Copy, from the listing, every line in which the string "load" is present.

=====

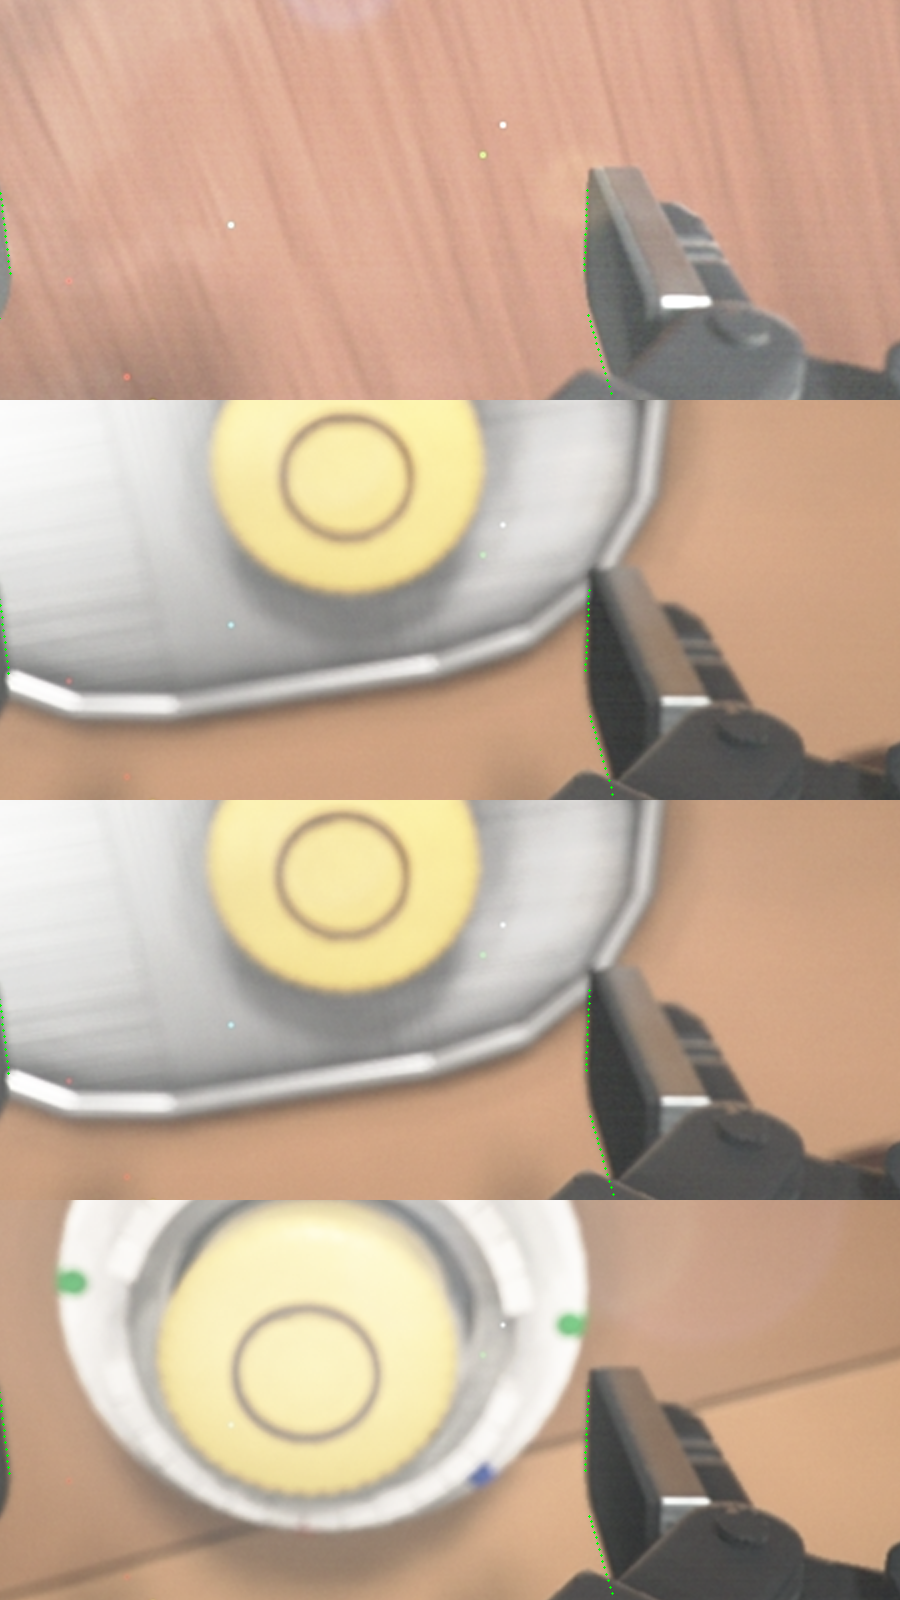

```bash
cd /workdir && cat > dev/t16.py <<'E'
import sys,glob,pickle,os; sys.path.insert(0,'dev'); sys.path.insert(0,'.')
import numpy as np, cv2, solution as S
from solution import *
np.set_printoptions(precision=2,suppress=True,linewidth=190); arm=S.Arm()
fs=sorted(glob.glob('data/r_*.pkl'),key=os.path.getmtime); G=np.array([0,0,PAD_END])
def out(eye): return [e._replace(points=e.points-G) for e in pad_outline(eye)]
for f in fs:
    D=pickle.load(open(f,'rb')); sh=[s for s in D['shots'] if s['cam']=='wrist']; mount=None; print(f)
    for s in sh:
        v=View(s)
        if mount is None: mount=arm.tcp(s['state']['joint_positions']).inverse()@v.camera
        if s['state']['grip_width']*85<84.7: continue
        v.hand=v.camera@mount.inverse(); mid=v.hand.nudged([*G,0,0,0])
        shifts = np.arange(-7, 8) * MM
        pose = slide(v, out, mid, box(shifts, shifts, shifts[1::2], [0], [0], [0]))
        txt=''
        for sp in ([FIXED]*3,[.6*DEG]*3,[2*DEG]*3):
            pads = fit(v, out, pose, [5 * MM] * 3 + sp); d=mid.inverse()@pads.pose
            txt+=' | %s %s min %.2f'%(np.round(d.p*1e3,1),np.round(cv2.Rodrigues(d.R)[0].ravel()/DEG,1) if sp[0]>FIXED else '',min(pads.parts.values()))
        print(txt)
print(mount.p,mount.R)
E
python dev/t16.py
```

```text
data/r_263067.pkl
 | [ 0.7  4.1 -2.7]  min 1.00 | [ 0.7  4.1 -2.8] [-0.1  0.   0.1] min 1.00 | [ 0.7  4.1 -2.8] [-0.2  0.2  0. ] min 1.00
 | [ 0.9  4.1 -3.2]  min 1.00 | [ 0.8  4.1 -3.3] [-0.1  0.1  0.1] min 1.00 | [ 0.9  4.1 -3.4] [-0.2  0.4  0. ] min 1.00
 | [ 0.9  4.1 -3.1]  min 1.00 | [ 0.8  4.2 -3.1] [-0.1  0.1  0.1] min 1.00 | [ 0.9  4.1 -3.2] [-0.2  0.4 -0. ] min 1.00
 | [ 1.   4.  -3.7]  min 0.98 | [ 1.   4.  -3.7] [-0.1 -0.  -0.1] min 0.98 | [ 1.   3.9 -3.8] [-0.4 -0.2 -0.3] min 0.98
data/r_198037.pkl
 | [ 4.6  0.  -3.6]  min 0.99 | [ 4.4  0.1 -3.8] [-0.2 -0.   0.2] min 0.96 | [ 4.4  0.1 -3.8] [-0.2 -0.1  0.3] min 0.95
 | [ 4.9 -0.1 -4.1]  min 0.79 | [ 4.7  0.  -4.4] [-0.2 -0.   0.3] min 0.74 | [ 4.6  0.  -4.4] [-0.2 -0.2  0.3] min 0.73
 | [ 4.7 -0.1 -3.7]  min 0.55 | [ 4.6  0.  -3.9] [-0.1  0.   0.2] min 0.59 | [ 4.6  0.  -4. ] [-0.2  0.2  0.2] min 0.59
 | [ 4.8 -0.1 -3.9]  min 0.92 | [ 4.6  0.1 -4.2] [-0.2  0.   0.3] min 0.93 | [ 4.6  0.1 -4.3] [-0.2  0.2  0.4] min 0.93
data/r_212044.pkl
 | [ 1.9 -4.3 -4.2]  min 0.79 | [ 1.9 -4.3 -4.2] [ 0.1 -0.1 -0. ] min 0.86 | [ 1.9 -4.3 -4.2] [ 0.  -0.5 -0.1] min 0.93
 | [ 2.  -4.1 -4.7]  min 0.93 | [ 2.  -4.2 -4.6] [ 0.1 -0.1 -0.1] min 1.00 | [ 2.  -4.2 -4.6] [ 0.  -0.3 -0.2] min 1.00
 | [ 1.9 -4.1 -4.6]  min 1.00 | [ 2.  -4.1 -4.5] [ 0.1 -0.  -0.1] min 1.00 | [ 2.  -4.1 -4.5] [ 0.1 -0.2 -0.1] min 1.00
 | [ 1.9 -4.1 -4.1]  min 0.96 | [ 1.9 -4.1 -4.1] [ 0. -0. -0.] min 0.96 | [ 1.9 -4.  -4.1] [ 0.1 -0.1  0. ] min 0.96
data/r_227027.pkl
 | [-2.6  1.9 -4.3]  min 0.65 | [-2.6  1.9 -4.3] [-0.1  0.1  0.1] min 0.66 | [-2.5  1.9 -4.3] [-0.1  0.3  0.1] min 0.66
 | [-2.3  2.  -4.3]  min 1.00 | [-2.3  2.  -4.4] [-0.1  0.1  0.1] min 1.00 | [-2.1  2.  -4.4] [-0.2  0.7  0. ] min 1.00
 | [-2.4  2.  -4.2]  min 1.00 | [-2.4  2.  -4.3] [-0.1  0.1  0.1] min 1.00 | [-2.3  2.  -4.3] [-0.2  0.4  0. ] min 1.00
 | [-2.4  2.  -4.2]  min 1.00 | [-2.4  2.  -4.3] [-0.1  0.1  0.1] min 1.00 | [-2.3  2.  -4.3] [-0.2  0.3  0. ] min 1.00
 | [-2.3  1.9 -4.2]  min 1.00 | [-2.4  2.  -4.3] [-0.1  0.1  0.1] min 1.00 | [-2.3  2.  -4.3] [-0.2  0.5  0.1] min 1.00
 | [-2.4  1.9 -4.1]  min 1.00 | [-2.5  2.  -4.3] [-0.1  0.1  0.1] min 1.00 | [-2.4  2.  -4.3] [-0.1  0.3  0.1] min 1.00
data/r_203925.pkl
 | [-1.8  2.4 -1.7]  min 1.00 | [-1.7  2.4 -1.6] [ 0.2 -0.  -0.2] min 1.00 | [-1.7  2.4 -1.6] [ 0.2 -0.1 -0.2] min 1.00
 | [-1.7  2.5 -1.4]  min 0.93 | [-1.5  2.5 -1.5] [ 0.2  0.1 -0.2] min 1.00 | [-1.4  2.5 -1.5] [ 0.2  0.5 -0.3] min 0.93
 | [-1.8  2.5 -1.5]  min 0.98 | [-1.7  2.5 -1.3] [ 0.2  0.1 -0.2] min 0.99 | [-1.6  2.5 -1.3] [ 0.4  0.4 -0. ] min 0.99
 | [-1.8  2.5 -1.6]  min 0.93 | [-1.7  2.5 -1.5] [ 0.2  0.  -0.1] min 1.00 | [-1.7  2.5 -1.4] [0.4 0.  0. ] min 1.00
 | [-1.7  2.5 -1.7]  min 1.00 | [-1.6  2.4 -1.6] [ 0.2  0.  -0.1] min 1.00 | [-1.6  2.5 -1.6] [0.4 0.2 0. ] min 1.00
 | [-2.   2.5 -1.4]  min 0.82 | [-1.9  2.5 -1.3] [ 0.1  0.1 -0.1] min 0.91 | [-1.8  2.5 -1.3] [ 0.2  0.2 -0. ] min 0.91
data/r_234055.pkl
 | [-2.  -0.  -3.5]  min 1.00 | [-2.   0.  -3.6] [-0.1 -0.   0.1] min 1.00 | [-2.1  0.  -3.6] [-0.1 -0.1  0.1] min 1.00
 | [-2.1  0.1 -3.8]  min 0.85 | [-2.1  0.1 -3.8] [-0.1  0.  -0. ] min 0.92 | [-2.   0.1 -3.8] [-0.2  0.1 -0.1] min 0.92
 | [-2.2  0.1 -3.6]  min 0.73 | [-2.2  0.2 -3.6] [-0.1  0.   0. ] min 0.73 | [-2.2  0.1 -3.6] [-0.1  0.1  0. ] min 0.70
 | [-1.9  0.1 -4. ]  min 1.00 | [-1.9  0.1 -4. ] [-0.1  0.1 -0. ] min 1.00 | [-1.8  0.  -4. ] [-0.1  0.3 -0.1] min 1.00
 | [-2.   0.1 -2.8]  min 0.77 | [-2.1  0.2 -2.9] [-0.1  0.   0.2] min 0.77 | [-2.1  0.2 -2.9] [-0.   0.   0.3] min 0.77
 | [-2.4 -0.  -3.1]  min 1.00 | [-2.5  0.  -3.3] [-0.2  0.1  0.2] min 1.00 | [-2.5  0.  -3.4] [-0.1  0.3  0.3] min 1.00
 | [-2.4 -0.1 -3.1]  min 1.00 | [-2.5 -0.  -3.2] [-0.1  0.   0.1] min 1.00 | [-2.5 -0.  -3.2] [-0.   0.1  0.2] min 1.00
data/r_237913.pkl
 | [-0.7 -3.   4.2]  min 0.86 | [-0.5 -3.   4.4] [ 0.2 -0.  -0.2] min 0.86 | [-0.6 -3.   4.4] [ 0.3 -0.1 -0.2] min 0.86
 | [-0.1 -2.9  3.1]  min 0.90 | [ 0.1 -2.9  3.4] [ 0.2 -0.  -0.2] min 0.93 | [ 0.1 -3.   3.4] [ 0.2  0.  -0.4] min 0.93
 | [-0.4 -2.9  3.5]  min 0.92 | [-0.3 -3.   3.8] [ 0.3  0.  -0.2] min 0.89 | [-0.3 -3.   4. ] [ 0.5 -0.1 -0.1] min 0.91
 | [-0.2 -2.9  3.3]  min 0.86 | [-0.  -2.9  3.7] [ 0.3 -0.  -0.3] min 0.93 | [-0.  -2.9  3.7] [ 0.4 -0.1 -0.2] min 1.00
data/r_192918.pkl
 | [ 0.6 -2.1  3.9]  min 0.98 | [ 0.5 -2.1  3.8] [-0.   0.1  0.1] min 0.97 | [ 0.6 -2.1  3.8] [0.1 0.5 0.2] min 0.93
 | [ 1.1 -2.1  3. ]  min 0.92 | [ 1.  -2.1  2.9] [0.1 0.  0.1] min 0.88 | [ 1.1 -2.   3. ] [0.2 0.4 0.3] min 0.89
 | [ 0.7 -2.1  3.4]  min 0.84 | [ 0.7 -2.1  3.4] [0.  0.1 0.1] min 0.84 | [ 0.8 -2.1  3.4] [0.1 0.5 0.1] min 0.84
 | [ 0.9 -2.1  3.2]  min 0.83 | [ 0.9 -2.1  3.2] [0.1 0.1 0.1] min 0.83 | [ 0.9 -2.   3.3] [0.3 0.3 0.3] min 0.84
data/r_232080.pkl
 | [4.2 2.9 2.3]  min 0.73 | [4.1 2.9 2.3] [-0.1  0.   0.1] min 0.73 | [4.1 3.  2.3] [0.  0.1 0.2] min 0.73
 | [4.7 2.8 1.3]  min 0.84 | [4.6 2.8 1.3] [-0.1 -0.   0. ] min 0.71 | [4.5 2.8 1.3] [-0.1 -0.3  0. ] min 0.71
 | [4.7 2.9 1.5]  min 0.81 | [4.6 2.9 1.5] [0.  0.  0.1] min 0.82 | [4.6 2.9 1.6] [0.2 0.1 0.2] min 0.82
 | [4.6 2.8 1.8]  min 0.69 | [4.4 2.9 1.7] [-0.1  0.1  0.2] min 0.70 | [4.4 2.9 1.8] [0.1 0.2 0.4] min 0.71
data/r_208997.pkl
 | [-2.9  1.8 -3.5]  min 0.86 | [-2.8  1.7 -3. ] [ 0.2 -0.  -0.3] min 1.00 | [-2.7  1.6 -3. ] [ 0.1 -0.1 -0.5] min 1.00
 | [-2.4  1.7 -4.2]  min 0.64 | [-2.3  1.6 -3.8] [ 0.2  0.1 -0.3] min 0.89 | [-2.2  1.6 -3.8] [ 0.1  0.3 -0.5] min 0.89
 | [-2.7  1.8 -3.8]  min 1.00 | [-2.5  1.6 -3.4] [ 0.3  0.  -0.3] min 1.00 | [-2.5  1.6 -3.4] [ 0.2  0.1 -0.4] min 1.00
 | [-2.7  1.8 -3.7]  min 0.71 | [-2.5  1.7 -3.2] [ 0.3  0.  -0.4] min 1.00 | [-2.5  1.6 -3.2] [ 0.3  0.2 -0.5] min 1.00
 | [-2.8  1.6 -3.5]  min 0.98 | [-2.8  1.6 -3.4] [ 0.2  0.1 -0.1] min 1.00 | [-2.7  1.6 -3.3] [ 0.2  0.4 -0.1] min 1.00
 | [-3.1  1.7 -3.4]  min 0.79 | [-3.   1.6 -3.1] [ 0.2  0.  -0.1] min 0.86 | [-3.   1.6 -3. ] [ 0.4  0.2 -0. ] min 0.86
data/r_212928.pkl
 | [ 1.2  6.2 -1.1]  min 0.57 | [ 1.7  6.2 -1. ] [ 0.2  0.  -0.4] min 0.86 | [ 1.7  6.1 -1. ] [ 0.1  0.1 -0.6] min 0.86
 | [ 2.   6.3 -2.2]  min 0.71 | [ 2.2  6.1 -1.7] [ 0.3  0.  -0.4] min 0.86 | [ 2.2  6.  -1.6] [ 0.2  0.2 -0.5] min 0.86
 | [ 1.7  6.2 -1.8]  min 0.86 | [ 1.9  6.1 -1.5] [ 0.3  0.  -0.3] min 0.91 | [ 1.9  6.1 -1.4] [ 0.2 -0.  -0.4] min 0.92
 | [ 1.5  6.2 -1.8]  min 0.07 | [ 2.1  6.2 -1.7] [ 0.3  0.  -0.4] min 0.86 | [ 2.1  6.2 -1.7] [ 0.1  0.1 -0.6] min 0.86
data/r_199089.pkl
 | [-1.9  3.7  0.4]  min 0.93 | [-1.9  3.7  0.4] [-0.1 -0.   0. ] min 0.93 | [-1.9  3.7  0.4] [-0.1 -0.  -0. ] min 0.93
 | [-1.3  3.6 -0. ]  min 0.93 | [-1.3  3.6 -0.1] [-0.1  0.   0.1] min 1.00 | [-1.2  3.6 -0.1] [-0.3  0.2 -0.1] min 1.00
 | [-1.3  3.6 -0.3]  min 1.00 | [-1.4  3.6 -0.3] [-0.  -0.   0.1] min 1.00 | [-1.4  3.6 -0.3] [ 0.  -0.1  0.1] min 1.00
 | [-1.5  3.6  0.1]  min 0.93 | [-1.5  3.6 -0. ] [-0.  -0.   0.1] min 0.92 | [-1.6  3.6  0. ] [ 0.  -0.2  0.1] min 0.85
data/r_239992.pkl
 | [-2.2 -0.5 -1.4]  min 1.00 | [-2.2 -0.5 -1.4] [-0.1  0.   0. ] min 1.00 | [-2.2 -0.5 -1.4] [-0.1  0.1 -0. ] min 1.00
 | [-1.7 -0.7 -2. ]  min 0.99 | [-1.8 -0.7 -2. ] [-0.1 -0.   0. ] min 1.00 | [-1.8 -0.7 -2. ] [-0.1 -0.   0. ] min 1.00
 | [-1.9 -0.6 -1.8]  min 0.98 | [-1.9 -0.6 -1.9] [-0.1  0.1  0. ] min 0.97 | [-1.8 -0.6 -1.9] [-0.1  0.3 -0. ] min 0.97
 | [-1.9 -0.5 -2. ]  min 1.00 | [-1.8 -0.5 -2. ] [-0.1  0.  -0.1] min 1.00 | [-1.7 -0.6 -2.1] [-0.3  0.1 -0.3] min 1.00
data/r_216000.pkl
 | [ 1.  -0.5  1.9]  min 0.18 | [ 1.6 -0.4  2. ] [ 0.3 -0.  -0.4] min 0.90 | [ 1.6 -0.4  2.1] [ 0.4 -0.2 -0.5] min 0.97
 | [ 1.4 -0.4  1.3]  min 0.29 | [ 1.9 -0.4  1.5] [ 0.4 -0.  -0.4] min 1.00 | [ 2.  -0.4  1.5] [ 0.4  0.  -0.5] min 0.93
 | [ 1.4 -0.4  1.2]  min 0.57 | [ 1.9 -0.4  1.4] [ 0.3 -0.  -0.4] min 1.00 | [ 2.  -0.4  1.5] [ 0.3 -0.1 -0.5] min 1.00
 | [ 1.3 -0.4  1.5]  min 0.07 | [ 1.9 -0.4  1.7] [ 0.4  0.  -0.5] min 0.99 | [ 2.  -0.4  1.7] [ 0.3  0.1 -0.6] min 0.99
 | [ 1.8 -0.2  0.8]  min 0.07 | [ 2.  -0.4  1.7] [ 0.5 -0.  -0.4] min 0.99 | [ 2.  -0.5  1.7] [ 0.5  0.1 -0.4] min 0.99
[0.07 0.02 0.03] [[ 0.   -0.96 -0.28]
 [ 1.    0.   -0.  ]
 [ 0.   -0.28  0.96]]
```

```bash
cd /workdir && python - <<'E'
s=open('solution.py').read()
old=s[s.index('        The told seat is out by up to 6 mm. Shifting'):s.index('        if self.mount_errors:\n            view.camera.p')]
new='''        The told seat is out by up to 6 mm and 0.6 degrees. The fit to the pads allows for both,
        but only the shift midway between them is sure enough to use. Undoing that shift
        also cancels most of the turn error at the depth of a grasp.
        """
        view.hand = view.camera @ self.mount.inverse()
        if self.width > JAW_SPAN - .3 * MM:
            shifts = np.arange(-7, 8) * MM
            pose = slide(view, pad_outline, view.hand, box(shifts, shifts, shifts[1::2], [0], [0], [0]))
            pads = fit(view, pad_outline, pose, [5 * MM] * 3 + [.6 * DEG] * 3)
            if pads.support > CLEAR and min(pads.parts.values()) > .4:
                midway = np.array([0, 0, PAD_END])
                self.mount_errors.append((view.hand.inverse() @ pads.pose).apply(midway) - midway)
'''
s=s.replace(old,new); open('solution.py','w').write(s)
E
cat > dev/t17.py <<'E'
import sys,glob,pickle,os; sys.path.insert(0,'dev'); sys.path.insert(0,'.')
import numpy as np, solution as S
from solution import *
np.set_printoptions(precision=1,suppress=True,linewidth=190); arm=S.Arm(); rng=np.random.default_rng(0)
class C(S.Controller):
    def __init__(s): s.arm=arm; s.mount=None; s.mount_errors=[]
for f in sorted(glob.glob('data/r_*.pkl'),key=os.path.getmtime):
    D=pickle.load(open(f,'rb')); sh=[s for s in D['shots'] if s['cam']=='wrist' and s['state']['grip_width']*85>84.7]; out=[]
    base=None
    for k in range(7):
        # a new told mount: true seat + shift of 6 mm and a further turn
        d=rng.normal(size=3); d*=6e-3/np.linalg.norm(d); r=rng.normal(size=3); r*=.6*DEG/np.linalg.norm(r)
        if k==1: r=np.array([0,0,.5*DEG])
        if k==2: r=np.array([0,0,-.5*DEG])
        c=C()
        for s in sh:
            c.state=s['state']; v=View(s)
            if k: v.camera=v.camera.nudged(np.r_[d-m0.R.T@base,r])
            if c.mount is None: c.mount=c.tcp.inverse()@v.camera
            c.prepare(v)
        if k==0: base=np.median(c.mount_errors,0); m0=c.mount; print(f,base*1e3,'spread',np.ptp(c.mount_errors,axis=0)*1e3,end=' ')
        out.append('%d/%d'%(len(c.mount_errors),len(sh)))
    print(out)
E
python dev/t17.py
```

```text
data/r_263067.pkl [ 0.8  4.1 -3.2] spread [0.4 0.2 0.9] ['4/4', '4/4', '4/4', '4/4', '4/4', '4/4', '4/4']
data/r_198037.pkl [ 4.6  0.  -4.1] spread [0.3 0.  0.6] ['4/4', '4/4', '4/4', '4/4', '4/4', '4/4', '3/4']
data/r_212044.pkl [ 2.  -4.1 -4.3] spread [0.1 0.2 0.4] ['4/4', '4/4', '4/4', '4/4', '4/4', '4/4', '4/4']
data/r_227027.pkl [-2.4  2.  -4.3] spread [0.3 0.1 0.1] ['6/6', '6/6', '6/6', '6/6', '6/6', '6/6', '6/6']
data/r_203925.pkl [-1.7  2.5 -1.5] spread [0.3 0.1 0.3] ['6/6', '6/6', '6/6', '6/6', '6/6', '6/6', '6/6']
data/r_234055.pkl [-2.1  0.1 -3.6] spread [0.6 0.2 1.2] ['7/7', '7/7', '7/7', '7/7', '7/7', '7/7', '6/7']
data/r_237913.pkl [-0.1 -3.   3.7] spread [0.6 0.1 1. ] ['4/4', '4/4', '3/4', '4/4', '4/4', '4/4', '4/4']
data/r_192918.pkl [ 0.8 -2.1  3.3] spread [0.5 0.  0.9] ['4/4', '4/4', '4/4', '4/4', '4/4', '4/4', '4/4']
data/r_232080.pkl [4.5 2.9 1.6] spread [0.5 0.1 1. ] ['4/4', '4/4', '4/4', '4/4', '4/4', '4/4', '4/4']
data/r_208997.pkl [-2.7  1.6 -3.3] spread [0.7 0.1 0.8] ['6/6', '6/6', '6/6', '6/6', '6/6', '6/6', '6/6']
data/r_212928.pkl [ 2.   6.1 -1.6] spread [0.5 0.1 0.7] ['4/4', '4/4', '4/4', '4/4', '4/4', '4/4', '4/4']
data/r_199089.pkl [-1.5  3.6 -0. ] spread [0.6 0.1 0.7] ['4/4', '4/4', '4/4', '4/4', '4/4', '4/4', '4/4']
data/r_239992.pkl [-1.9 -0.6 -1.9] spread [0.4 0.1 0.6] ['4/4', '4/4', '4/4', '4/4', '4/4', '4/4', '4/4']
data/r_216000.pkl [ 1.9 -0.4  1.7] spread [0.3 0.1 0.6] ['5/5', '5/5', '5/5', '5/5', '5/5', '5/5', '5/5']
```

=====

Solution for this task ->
    D=pickle.load(open(f,'rb')); sh=[s for s in D['shots'] if s['cam']=='wrist']; mount=None; print(f)
    D=pickle.load(open(f,'rb')); sh=[s for s in D['shots'] if s['cam']=='wrist' and s['state']['grip_width']*85>84.7]; out=[]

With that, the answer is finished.